Will the true story of Kensington Market ever come to light?

From the Canadian Jewish News, May 12, 1972

For some time now it has been open season for Toronto’s Spadina Avenue and its off-shoot the Kensington Market in the daily, weekly and periodical press. At one time when The Toronto Star and the late Telegram were both carrying TV and entertainment supplements, one could expect a contribution about every second or third week in either of these publications with the usual photographs of squawking ducks, a grizzly poultry shoichet with bloodied and feathered apron, and a montage of the Victory Burlesque, Shopsy’s and the high-rise garment lofts.

Because of the interest stimulated by all this writing bona-fide shoppers at Perlmutar’s bakery have to fight their way to the counter amidst the throng of curiosity seekers and “tourists.”

Magazine editors still haven’t tired of assigning this story. As recent as February of this year, Toronto Life carried a story by Cathy Wismer with the same goal as all the other articles, attributing a by now trite atmosphere of glamour, crime, double-dealing and conspiratorial intrigue to this out-sized artery that runs down Toronto’s sensitive spinal column a mile west of Yonge Street.

Miss Wismer’s article suffers from an overdose of the wide-eyed naivete that seeks colour and exotic thrill at every corner and in every shop window and which goes breathless contemplating the Human Comedy that passes from Old Knox College down to Clarence Square. The older denizen of Spadina who reads it might feel akin to the character in Moliere’s comedy who suddenly is told that all his life, unbeknownst to himself, he has been talking Prose!

Much is made in the familiar style of Ben Hecht and Mark Hellinger of the “pimp and the priest, artist and alcoholic” with suggestions juxtaposed of prostitution rings, razor slashings, street brawls and petty thefts.

Cornerstone of Spadina, according to the researches of Miss Widmer, is the Scott Mission, purveyor of food to the down-and-outers. Surprisingly, she fails to mention a cardinal point about its founder, the late Morris Zeidman — that this ordained Presbyterian clergyman, born in Czenstochow, was a meshumad — a converted Jew. (She does, however, manage to misspell his name consistently as Ziedman.) What is unintentionally amusing is how seriously and straight-faced she reports the glamour of the haberdasher who papers his walls with signed autographs of the “show-biz” greats.

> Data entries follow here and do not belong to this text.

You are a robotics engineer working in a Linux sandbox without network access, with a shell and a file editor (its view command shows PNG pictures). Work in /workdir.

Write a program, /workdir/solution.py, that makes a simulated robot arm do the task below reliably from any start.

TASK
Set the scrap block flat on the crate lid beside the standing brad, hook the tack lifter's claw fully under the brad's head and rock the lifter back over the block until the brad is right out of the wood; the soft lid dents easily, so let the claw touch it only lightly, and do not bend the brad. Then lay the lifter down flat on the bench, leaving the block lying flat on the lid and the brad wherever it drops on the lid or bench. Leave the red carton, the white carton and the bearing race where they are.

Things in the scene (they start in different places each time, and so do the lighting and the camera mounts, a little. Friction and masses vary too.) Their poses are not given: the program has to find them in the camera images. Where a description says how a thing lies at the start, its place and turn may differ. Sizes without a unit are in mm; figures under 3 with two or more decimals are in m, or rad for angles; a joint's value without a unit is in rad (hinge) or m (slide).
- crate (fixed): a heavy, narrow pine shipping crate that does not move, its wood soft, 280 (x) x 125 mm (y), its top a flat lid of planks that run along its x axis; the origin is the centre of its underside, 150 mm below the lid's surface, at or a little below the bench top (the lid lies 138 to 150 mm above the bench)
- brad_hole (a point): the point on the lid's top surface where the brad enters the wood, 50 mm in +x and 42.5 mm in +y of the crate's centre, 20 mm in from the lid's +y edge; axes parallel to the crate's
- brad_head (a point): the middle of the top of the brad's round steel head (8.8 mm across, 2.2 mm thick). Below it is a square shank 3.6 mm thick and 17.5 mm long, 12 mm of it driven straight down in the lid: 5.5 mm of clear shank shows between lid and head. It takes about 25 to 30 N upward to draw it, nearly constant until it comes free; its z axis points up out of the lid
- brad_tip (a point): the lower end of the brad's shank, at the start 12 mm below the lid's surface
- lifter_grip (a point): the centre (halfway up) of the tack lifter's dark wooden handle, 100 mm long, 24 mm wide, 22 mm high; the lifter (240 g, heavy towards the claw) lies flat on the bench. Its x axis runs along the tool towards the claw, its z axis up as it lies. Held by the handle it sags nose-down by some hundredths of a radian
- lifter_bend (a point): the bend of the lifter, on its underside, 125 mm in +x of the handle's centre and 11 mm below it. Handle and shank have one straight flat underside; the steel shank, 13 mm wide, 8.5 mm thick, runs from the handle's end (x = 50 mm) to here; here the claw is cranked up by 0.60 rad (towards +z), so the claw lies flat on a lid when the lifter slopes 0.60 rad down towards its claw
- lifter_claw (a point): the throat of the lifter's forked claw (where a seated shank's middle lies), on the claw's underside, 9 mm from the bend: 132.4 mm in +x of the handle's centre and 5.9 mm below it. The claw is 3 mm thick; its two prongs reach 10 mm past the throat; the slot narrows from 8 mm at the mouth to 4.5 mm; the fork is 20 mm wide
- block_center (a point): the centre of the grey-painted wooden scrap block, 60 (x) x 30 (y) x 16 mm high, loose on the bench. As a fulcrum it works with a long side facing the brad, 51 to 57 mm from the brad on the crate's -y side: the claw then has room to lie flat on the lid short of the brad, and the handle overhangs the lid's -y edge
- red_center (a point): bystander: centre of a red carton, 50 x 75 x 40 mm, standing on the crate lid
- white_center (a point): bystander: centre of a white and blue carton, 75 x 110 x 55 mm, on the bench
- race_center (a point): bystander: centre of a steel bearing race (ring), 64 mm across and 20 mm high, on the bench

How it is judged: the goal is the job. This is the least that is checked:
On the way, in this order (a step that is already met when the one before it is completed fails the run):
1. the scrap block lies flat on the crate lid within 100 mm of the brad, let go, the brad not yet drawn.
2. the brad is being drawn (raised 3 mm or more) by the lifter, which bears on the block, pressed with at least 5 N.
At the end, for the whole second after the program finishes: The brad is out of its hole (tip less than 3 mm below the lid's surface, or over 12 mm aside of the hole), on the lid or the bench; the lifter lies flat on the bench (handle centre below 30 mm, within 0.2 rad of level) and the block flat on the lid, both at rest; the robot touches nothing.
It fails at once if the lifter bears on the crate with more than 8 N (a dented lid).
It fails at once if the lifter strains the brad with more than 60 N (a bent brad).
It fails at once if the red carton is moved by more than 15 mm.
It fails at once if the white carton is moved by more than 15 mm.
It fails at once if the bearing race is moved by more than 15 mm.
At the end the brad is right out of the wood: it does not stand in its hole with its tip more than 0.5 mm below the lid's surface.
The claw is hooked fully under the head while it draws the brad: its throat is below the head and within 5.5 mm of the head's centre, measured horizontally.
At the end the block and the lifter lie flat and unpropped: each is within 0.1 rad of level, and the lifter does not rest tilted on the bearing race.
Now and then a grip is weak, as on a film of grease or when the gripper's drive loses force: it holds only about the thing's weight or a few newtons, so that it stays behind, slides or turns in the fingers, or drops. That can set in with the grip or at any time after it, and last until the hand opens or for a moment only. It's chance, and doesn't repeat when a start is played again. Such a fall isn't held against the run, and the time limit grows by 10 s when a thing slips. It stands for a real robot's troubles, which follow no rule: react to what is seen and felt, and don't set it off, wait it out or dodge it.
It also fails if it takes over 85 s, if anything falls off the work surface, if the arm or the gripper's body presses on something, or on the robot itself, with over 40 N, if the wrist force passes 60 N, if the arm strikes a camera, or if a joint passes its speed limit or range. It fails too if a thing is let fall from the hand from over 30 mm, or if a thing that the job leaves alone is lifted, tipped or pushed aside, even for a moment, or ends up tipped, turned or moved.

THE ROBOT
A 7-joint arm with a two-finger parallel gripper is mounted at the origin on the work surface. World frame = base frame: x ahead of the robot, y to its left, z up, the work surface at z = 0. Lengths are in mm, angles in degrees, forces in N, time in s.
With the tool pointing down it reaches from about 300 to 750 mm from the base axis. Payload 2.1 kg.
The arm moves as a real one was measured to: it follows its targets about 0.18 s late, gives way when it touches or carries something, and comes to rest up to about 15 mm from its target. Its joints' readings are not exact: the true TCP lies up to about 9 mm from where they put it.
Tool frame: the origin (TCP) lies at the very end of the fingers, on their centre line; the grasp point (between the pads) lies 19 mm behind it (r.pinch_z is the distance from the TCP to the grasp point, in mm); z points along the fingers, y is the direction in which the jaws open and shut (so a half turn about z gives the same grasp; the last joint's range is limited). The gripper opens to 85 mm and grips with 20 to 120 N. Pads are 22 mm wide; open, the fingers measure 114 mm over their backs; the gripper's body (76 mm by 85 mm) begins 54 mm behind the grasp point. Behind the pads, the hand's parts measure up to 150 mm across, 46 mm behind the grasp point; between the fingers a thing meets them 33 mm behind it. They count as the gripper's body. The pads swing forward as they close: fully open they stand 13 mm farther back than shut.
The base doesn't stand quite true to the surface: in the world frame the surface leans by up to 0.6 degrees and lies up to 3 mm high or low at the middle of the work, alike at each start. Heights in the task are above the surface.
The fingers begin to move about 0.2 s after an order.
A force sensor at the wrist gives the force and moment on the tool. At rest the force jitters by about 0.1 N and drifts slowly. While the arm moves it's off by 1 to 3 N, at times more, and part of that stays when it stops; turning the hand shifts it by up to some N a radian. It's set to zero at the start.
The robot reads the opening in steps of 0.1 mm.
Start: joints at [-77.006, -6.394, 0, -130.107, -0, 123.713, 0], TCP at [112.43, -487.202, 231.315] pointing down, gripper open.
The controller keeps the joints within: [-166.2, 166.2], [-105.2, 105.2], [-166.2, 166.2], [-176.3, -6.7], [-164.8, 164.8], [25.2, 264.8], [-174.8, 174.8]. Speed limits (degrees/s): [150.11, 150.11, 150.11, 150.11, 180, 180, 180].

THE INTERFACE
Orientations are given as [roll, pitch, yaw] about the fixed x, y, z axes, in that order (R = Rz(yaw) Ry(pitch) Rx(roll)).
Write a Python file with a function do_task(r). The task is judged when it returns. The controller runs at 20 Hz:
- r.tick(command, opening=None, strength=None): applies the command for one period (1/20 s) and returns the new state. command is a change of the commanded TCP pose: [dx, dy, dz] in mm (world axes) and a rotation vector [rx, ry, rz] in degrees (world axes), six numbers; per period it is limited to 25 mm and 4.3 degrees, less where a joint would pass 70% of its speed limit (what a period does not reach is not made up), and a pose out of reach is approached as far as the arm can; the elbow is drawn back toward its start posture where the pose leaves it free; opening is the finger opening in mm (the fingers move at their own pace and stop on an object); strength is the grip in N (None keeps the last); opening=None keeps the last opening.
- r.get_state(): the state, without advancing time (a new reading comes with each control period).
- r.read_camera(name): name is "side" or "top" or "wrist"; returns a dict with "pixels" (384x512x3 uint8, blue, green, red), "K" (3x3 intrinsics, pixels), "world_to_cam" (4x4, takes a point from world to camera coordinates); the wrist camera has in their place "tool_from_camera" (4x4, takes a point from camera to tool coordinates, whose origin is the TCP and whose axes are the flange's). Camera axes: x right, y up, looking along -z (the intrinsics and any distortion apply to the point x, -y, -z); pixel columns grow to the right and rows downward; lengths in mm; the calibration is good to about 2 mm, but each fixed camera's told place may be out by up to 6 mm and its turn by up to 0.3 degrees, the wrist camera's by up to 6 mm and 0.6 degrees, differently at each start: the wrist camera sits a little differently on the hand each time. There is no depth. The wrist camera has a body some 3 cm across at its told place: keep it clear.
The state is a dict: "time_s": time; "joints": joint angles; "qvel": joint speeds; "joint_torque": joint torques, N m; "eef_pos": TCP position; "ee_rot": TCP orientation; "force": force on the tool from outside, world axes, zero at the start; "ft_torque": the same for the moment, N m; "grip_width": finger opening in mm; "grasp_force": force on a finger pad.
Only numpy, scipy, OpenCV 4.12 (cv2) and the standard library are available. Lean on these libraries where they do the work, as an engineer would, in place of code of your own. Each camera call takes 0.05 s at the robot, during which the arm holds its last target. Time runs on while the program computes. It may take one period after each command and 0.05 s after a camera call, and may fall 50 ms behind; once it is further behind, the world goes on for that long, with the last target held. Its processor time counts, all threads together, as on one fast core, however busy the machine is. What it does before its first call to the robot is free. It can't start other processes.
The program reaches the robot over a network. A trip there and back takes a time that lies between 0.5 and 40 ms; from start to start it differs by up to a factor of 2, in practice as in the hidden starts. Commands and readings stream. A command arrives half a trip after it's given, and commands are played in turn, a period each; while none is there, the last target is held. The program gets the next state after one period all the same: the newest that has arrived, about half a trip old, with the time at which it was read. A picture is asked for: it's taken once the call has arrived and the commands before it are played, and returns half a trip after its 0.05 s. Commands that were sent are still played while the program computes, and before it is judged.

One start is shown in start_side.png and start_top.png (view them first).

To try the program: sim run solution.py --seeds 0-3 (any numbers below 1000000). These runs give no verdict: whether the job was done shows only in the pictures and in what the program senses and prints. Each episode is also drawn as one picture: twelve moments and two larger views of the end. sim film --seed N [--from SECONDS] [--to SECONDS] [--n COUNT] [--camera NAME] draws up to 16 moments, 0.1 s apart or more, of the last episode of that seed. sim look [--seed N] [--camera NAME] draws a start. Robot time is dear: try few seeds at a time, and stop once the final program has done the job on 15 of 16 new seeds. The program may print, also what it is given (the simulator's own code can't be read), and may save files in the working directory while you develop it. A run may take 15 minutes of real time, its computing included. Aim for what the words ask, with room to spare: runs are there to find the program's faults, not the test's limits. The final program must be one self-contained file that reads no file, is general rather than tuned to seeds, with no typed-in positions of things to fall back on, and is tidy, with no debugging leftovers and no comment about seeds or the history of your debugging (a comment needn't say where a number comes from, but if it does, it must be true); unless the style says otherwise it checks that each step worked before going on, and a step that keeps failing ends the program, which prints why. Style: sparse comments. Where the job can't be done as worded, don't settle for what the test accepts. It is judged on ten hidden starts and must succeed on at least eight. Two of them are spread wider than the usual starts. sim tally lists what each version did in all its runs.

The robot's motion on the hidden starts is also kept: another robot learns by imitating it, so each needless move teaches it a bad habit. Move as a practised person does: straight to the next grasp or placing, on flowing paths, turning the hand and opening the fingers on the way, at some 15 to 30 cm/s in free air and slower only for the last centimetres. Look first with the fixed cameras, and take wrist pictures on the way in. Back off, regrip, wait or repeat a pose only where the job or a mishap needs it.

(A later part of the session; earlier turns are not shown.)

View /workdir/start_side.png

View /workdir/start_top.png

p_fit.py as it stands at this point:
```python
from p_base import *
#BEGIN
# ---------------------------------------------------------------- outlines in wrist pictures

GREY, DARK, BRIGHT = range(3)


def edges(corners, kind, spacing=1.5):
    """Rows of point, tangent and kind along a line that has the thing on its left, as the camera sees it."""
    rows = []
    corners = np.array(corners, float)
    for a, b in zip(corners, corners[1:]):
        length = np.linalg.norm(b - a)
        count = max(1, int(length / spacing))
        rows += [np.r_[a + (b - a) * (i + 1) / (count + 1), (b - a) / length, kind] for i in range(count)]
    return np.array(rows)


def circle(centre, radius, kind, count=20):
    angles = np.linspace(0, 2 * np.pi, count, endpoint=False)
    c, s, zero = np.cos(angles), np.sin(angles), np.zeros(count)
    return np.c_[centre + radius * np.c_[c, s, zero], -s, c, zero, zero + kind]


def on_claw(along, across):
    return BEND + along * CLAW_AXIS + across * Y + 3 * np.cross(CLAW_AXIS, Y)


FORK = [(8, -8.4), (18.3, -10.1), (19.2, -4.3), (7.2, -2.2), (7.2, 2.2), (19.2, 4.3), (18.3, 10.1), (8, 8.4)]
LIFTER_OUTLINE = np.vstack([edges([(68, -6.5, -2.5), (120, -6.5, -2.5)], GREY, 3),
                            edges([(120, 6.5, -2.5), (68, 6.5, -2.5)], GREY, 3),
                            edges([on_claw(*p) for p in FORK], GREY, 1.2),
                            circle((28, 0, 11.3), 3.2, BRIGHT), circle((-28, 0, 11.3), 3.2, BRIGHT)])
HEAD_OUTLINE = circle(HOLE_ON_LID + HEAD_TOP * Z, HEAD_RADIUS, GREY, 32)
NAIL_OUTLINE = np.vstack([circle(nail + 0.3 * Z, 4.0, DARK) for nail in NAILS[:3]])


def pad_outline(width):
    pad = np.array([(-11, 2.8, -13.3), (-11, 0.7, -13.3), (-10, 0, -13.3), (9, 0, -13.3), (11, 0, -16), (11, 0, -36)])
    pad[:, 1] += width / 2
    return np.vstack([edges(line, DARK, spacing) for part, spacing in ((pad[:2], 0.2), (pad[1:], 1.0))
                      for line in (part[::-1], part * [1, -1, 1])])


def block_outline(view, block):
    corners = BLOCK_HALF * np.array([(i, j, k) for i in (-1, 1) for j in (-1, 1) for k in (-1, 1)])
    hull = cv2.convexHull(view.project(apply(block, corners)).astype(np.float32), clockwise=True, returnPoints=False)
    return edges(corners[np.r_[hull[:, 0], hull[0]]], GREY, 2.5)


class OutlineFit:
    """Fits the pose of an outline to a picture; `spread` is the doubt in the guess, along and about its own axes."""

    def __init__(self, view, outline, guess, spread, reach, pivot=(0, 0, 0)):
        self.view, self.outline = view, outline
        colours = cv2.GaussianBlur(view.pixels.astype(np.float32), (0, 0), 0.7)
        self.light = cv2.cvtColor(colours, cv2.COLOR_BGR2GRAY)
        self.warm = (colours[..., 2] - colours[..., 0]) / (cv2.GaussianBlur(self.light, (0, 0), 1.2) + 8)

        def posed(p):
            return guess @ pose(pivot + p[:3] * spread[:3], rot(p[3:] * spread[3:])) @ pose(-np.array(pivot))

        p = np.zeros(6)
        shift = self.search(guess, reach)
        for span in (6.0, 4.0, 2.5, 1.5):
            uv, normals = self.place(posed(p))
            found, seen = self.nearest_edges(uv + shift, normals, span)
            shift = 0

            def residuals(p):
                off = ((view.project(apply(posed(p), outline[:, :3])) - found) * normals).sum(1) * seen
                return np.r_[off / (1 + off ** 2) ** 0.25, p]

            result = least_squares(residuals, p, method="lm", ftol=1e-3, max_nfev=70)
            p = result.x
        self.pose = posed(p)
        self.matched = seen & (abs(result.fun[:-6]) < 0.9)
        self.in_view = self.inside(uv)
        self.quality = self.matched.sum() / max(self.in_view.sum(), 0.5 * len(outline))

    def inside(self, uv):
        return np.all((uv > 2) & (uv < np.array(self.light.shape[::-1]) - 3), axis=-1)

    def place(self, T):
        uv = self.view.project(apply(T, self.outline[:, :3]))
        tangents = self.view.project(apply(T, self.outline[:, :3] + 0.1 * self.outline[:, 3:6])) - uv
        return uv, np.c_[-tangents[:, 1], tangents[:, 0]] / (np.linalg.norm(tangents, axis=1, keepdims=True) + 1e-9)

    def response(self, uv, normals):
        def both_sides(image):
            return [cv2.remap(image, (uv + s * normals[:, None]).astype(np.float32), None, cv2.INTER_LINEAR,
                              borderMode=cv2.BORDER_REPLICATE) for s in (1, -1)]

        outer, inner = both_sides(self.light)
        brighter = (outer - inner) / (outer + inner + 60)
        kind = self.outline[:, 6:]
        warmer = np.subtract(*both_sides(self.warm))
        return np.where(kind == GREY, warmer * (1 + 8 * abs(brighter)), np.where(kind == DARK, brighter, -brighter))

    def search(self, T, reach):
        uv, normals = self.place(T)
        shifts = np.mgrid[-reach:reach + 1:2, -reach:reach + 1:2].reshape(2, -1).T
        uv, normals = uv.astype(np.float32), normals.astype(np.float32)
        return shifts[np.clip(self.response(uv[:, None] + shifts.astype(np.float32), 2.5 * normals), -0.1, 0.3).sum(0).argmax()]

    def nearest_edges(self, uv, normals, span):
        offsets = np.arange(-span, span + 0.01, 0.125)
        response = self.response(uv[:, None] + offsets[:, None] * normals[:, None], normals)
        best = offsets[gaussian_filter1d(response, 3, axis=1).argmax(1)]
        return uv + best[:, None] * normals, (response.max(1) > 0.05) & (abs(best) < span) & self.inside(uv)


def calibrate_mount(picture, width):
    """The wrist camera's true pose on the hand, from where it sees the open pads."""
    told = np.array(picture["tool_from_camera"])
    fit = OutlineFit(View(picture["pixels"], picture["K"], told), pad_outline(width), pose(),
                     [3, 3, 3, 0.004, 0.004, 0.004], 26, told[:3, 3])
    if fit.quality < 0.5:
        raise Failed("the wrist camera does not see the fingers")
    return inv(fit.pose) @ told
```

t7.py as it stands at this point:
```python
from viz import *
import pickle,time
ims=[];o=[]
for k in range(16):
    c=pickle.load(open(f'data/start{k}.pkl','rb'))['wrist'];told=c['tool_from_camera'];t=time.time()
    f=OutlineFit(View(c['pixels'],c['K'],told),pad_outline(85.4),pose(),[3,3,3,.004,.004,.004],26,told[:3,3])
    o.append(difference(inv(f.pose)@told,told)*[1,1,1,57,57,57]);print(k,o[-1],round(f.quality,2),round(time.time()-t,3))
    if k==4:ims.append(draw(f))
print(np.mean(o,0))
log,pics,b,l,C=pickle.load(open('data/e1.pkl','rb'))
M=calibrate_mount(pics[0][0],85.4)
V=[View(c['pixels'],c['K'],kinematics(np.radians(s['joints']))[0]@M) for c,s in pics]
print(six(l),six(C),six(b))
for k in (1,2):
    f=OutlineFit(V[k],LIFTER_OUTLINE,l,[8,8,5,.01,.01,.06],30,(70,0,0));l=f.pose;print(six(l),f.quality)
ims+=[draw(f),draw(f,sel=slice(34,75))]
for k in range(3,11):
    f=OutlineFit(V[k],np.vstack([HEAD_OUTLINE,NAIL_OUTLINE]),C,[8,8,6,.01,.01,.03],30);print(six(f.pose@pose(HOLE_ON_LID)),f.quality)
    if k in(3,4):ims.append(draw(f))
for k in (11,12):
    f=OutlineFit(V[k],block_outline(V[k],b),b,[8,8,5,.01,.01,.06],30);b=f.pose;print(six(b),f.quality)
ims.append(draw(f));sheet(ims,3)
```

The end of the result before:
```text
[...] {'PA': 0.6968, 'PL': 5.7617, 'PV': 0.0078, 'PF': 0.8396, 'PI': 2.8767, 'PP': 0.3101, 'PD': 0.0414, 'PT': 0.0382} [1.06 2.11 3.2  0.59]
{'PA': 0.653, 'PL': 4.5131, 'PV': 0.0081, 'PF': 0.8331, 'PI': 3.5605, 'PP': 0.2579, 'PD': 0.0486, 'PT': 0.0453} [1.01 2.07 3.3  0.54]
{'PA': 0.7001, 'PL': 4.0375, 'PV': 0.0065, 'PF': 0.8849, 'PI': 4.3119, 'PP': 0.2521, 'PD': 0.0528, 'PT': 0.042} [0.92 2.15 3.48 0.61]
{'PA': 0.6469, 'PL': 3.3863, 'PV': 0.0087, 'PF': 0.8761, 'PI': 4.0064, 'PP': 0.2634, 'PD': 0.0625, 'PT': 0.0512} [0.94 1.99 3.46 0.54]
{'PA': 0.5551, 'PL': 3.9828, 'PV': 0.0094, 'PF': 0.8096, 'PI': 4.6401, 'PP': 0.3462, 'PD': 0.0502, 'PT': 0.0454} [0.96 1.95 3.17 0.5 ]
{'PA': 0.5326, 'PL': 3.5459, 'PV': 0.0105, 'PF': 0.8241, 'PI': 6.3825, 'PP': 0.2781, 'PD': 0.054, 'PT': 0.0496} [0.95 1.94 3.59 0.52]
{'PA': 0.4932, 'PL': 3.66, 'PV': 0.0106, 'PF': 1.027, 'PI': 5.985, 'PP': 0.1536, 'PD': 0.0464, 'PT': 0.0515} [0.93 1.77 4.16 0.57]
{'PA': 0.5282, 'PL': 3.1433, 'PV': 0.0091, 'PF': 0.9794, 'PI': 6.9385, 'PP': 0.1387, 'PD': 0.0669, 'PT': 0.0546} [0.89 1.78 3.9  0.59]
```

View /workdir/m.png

A few of the features left unmentioned that escaped her attention:

  • that the Standard Theatre (now the Victory Burlesque) is the only building in North America — perhaps the world — that was constructed for the purpose of housing a Yiddish theatre
  • that the Crescent Grill, as it was called, has as many Damon Runyon types as the drugstore at Dundas and Spadina (which, of course, doesn’t lack them); the same applies even more so (with the addition of the occasional Talmud chochem) to Ladowsky’s United Bakeries
  • that the Homestead restaurant in its day was a real centre of the bohemian-intellectual elite
  • that the noted anarchist, Emma Goldman, used to lecture at the Labour Lyceum and other Spadina avenue halls (to say nothing of Melech Ravitch, Leivik, Zalman Schneiur, Hayim Greenberg, Zerubovel and the entire galaxy of Jewish political and poetic figures).

Moreover, this list could be expanded indefinitely for the irony is that there is history and colour inscribed in every brick on the Avenue but not in the lurid tones and categories that Miss Wismer paints.

Some day an article will be written on Spadina that will truly tell its story. In the meantime, editors will continue to assign the kind of article that paints the melodrama thick, heavy — and phony. In the meantime, editors, please — don’t overwork the theme in such an underdone way! ♦

© 2012 by the family of the late Ben Kayfetz.